Jacquess Saint-Pierre gave Washington three days hospitality at the fort, and then gave Washington a letter for him to deliver to Dinwiddie. The letter ordered the Governor of Virginia to deliver his demand to the Major General of New France in the capital, Quebec City.[3]

In January 1754, even before learning of the French refusal, Dinwiddie sent a small force of Virginia militia to build a fort at the forks of the Ohio River, where the Allegheny and Monongahela Rivers merge to form the Ohio (present-day Pittsburgh). The French quickly drove off the Virginians and built a larger fort on the site, calling it Fort Duquesne, in honour of the Marquis de Duquesne, who had recently become governor of New France. In early spring 1754, Dinwiddie sent Washington to build a road to the Monongahela. After having attacked the French at the Battle of Jumonville Glen, Washington retreated and built a small stockade, Fort Necessity, at a spot then called "Great Meadows", by the Youghiogheny River, eleven miles southeast of present-day Uniontown. Here he encountered the French in a skirmish on 3 July 1754 and was forced to surrender. Dinwiddie was subsequently active in rallying other colonies in defense against France and ultimately prevailed upon the British to send General Edward Braddock to Virginia with two regiments of regular troops.

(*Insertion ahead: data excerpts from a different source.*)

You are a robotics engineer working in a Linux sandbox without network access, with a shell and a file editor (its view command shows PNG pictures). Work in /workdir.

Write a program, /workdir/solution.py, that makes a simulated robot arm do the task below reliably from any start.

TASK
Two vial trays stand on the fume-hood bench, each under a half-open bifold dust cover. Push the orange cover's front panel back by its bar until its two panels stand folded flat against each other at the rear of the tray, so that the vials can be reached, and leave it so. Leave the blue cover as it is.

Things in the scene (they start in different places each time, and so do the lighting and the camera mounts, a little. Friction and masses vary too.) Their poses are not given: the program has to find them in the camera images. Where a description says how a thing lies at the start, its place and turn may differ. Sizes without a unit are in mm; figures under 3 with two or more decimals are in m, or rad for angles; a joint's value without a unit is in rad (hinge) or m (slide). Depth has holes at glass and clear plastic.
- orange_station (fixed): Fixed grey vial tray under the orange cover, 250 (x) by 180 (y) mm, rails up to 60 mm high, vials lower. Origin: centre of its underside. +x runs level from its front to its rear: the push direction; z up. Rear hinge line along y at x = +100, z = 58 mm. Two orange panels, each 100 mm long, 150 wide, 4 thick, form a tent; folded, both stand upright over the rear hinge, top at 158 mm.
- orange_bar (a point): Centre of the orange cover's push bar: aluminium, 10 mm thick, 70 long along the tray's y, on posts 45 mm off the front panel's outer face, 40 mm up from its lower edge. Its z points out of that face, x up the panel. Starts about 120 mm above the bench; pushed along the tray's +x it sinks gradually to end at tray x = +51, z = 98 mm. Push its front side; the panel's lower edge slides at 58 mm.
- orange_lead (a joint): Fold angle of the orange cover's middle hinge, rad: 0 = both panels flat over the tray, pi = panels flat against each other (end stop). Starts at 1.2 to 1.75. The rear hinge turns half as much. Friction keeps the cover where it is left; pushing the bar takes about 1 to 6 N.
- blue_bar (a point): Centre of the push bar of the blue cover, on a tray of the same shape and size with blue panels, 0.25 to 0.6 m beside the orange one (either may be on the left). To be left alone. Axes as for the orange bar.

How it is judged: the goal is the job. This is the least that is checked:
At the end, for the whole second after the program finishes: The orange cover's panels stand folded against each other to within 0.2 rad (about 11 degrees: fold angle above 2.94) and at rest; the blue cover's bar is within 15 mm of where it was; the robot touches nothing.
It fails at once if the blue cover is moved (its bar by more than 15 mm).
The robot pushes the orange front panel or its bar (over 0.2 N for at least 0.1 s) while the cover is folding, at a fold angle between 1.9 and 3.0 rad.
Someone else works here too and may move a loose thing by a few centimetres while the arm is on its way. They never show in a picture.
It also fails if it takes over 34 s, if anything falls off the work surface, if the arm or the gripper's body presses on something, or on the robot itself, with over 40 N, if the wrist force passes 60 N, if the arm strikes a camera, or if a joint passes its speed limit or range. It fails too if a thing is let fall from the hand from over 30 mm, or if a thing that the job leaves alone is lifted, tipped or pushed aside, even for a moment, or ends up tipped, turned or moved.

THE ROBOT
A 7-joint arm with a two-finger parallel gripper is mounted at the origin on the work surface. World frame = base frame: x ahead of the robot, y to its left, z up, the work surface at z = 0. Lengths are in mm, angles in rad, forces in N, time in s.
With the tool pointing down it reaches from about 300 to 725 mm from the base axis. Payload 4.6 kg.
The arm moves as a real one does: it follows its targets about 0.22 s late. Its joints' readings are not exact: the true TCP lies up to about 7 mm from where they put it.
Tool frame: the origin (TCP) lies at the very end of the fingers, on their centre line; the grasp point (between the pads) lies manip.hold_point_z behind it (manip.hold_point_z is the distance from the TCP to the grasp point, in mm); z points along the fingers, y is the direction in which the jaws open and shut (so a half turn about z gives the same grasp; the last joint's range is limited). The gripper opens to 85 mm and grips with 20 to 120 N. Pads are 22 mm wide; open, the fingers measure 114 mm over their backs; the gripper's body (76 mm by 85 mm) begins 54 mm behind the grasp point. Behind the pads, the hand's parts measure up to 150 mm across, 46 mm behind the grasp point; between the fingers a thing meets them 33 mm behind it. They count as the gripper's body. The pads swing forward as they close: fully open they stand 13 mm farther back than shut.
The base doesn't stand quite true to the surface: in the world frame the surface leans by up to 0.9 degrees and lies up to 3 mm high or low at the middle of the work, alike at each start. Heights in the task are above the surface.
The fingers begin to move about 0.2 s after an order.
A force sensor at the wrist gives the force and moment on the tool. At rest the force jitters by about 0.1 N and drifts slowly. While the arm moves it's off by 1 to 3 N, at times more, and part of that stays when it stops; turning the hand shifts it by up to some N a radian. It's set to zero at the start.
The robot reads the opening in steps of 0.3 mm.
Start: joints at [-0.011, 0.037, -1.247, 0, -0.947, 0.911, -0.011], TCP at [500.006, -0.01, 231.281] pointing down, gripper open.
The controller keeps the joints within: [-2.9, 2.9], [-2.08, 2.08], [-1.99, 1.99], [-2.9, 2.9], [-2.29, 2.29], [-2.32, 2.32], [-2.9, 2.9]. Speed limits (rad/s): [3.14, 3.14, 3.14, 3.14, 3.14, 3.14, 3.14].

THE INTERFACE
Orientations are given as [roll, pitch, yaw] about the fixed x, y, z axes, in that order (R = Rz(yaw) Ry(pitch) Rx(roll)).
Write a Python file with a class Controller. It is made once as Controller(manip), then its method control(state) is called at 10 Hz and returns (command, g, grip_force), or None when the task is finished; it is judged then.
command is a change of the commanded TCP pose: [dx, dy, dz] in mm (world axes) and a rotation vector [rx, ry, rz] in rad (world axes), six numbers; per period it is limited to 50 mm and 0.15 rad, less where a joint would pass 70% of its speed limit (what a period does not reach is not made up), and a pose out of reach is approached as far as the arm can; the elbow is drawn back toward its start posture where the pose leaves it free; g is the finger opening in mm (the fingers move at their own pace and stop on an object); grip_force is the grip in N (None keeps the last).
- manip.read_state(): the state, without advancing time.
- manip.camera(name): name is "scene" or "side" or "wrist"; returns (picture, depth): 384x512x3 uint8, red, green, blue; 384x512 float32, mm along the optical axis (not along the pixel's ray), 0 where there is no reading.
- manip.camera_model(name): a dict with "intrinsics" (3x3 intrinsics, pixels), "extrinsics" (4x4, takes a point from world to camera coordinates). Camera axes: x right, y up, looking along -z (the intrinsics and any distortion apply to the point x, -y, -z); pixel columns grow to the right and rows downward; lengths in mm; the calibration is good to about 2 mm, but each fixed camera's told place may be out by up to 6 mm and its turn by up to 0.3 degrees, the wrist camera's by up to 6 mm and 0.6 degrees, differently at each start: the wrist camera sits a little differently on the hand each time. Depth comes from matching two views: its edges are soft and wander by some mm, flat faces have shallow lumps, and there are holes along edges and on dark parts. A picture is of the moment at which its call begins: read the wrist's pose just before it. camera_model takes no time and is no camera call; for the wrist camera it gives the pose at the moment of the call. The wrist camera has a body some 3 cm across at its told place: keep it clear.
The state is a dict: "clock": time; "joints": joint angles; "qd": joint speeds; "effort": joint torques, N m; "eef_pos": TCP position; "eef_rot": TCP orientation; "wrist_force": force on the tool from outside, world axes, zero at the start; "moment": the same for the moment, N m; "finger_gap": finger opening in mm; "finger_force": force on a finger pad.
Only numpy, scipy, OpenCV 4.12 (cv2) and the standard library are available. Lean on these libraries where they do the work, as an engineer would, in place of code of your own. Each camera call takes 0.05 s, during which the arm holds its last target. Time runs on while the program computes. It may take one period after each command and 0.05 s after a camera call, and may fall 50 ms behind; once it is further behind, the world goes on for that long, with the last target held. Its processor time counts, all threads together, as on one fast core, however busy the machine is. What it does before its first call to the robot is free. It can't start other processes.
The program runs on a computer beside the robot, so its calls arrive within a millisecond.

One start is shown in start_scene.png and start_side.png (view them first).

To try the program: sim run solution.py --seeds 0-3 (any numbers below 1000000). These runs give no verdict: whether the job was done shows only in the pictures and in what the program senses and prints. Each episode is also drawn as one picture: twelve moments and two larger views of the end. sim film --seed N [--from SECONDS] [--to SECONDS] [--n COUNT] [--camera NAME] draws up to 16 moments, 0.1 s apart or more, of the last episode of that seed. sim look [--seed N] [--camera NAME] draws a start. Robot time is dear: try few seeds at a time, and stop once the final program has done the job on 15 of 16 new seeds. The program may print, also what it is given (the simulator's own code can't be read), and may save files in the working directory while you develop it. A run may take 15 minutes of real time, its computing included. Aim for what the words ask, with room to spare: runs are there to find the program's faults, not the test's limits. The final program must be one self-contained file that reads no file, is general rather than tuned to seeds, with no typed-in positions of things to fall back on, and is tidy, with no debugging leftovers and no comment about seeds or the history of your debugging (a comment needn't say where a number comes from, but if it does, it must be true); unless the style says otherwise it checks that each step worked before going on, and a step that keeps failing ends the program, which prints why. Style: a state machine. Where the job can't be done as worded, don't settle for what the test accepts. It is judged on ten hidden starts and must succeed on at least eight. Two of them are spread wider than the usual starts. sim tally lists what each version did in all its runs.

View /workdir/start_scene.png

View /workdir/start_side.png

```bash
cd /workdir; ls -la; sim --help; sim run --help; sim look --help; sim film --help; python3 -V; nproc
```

Dinwiddie's administration was marked by frequent disagreements with the Assembly over finances. In January 1758 he left Virginia and lived in England until his death at Clifton, Bristol.


Dinwiddie County, Virginia, which lies 30 miles south of Richmond, is named in honor of Robert Dinwiddie. In Portsmouth, Virginia a hotel was opened in his honor [1]


  1. Anderson, F.: "Crucible of War", page 37. Vintage Books, 2000.
  2. "France in America, Fitzhenry & Whiteside Limited, p. 181
  3. Nos racines, l'histoire vivante des Québécois, Éditions Comémorative, Livre-Loisir Ltée. p457

Anderson, Fred (2001). Crucible of war: the Seven Years' War and the fate of empire in British North America, 1754-1766. New York: Vintage Books. ISBN 0-375-70636-4.